Here is the extract from Aelred of Rievaulx’s De spirituali amicitia:

“First we must set this spiritual love on a firm foundation in which its beginnings must be anchored, and the greatest care must be exercised, when soaring to the heights of friendship, to keep within the established limits. This foundation is the love of God, to which all things should be referred – whatever love or affection may suggest, whatever one’s inner promptings or a friend may recommend…
Not all those whom we love, however, are to be received into friendship, for not all will be found fit for it, since friendship is a twinning of minds and spirits where two become as one.
Your friend is a second self from whom you withhold nothing, hide nothing, fear nothing. The first essential, therefore, is to choose someone whom you judge suitable, then to try him, and finally to submit him to your friendship. For friendship should be stable, unfaltering in affection, holding a mirror to eternity. That is why friends are not to be changed by childish whim according as we blow hot or cold. Since there is none viler than the man who violates friendship, nor mental anguish worse than being forsaken or attacked by a friend, a potential friend must be picked with the utmost care and tested with all circumspection.
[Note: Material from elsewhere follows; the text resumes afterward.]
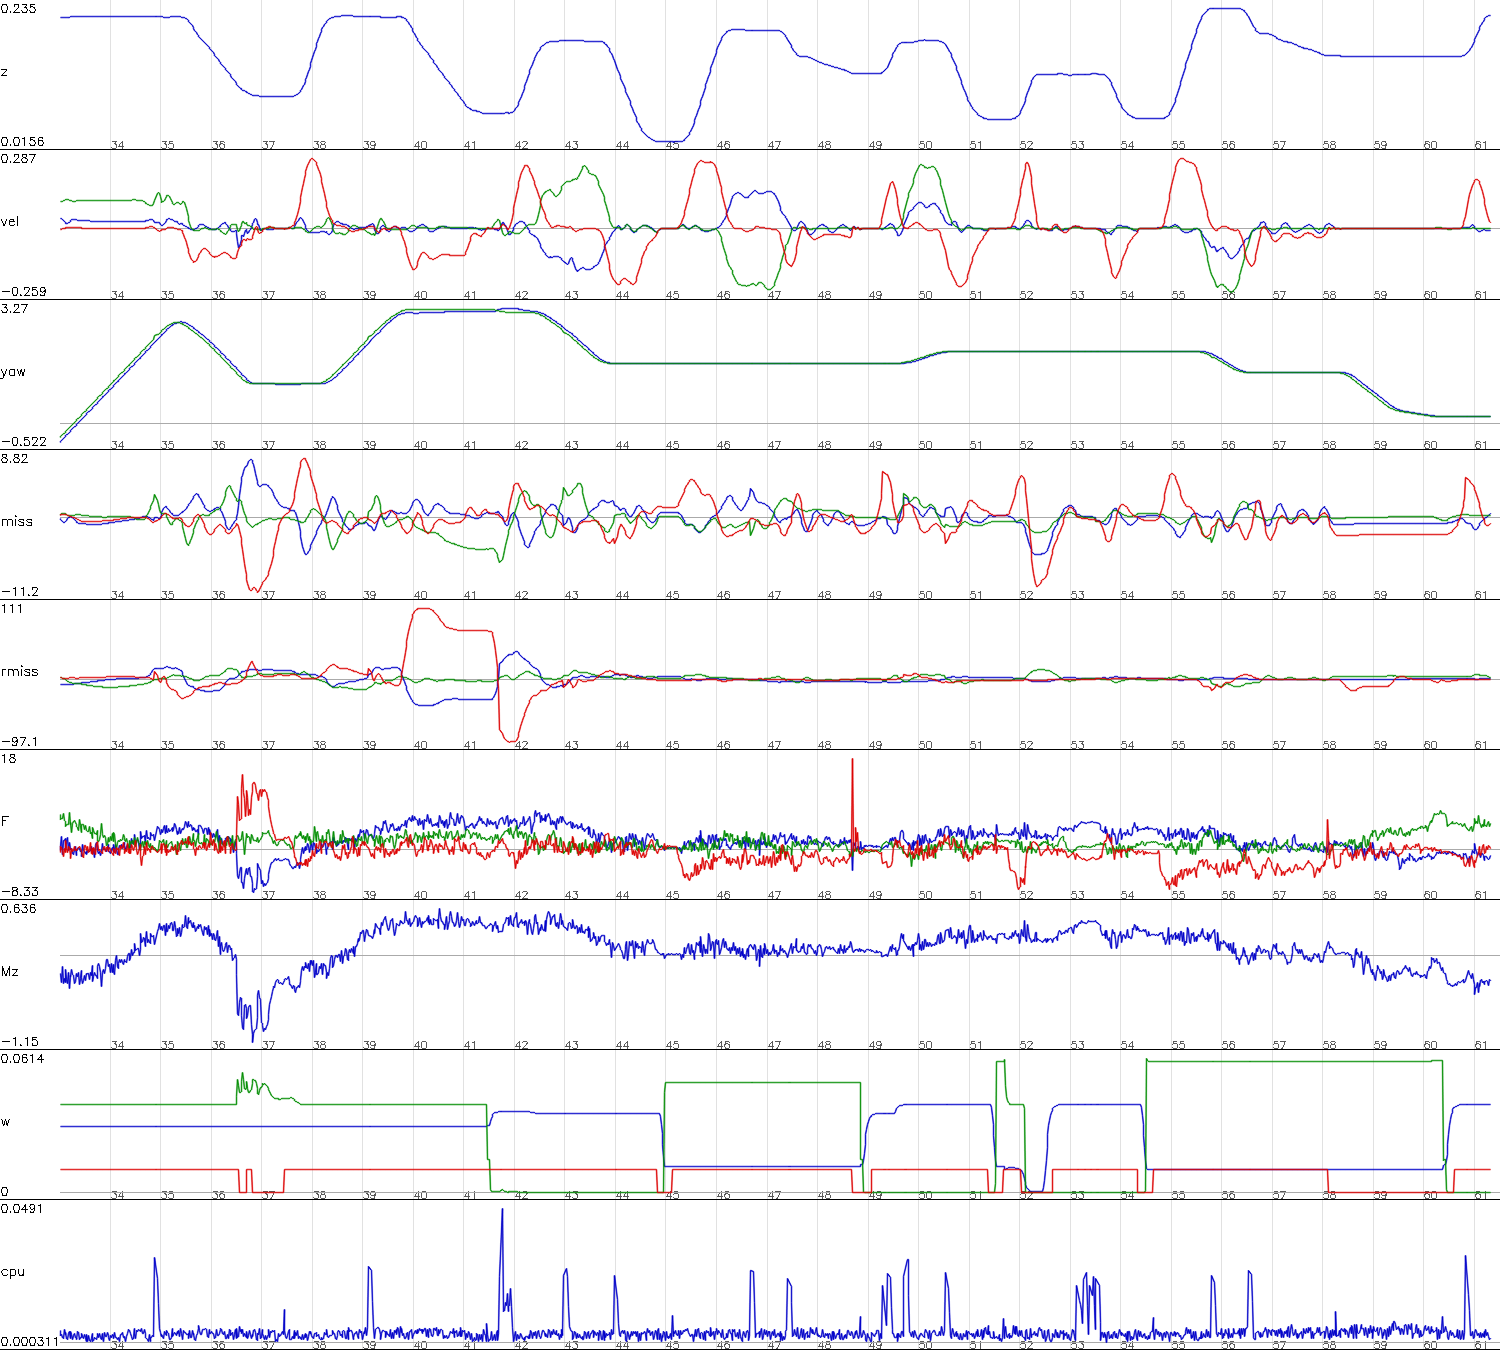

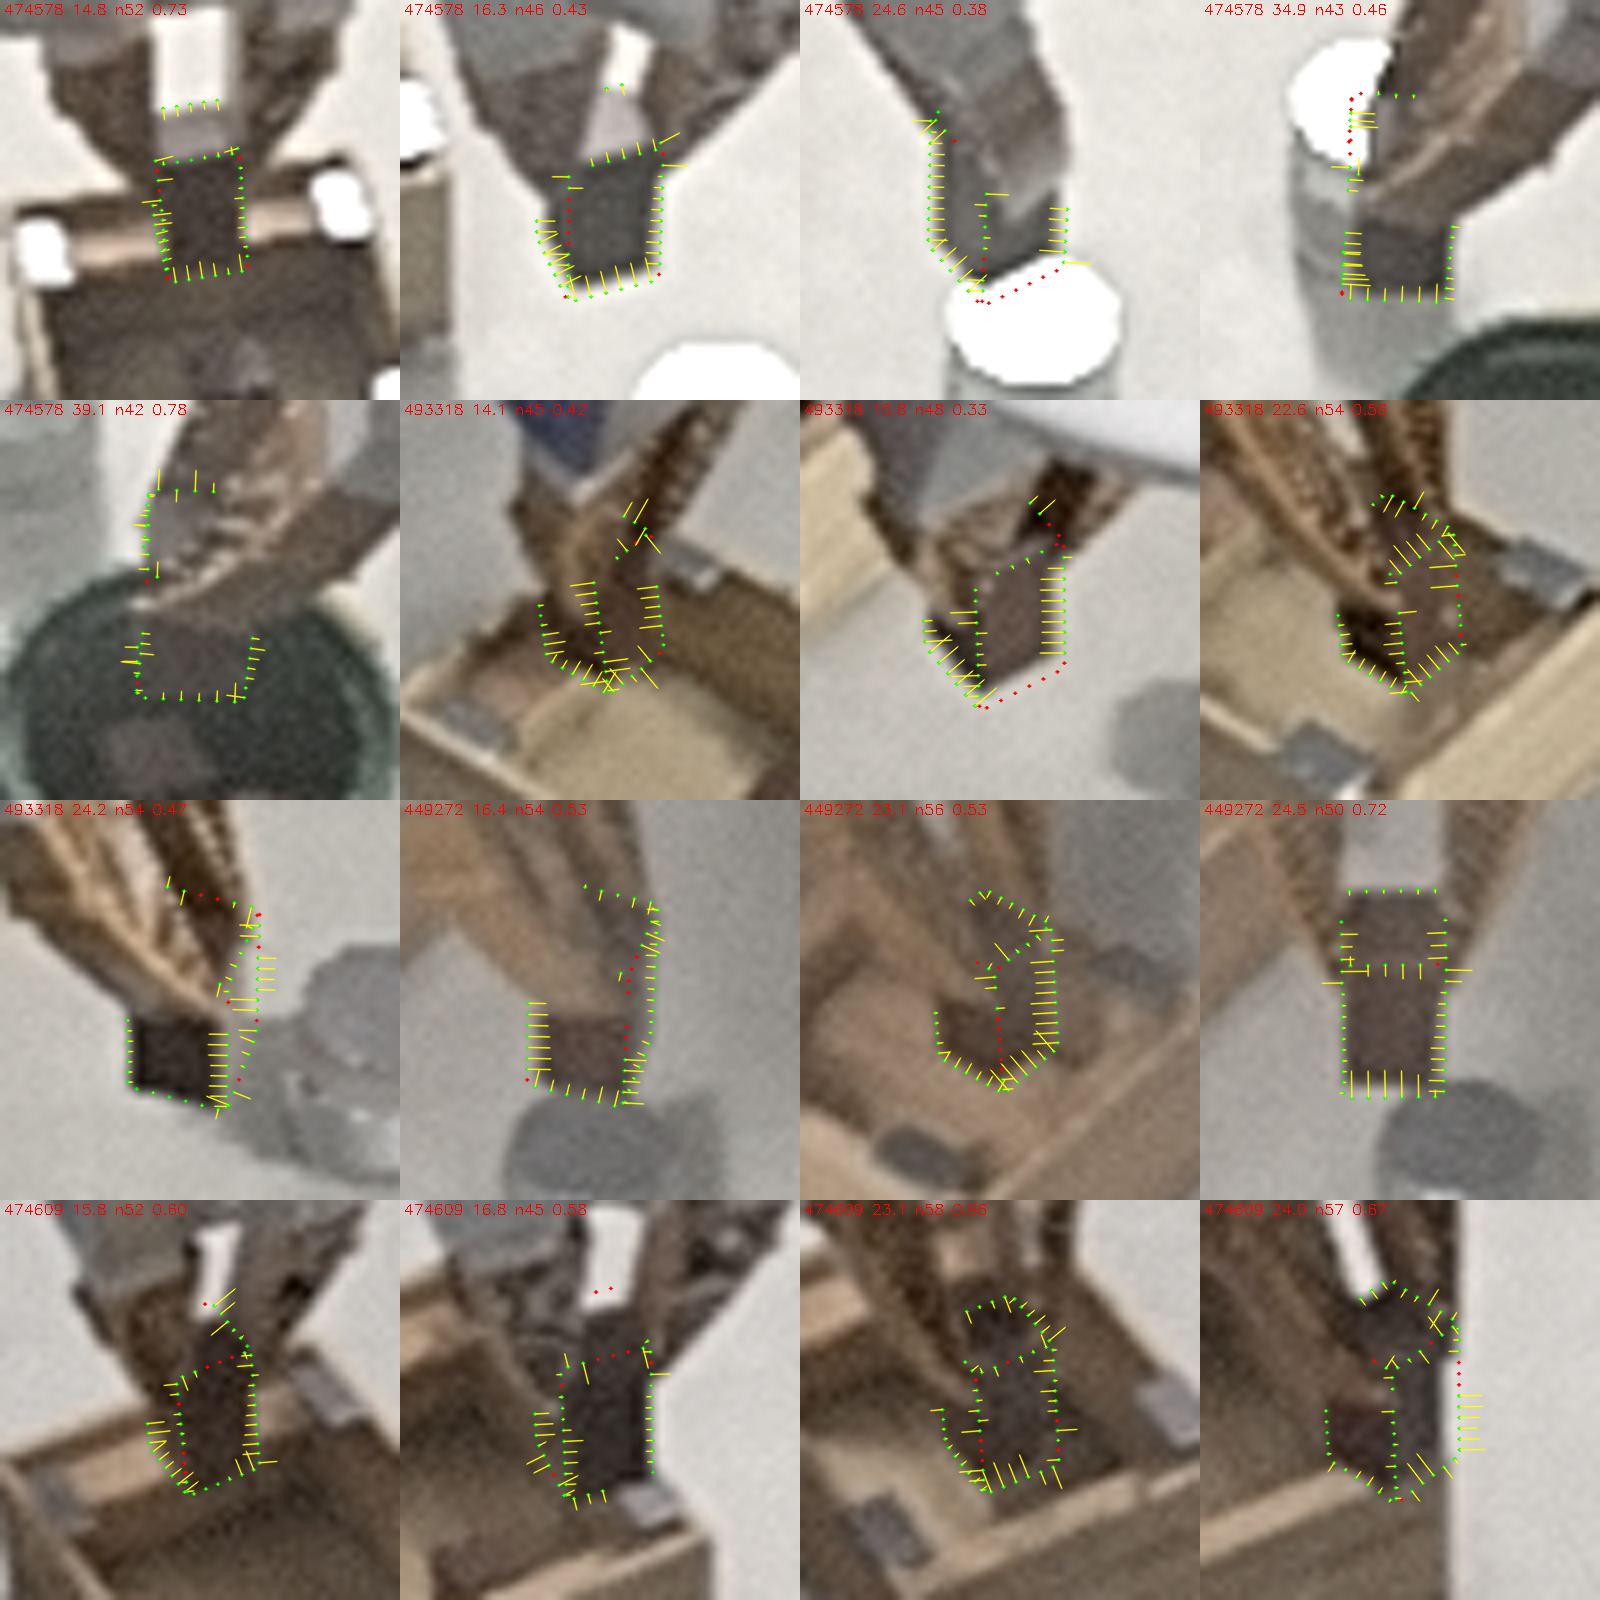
But once he is admitted to intimacy, you must bear with him, follow him, draw him after you, so that, as long as he does not withdraw irrevocably from the given basis, you hold all things in common, both material and spiritual, and are thus one in mind and heart and will and purpose.
So you can distinguish four stages by which one ascends to the perfection of friendship: the first is choosing, the second is testing, the third is accepting, the fourth the achieving, through charity and good will, of total unanimity in matters human and divine.”

“Yet it is not only the high irascible you should avoid choosing as friends, but also the unstable and the suspicious… As for the suspicious man, he lacks the first essential to be sought in friendship: the peace and tranquillity of heart that each can give the other. You should therefore choose for your friend a man who is free from anger’s fretting, who knows his own mind, is not eaten up with suspicion and does not cast gravity to the winds with idle chatter, and above all one whose character and conduct is compatible with yours…”

“I grant you one is hard put to it to find a man who is not naturally subject to these failings. But there are many who have risen above them: those who curb their irritability with patience, who cultivate seriousness as check upon their levity, and banish distrust by fixing their minds on love. And the best-trained for friendship, I would say, are precisely those who have fought and overcome. The harder they have struggled against their weaknesses, the more dependable they are as friends.”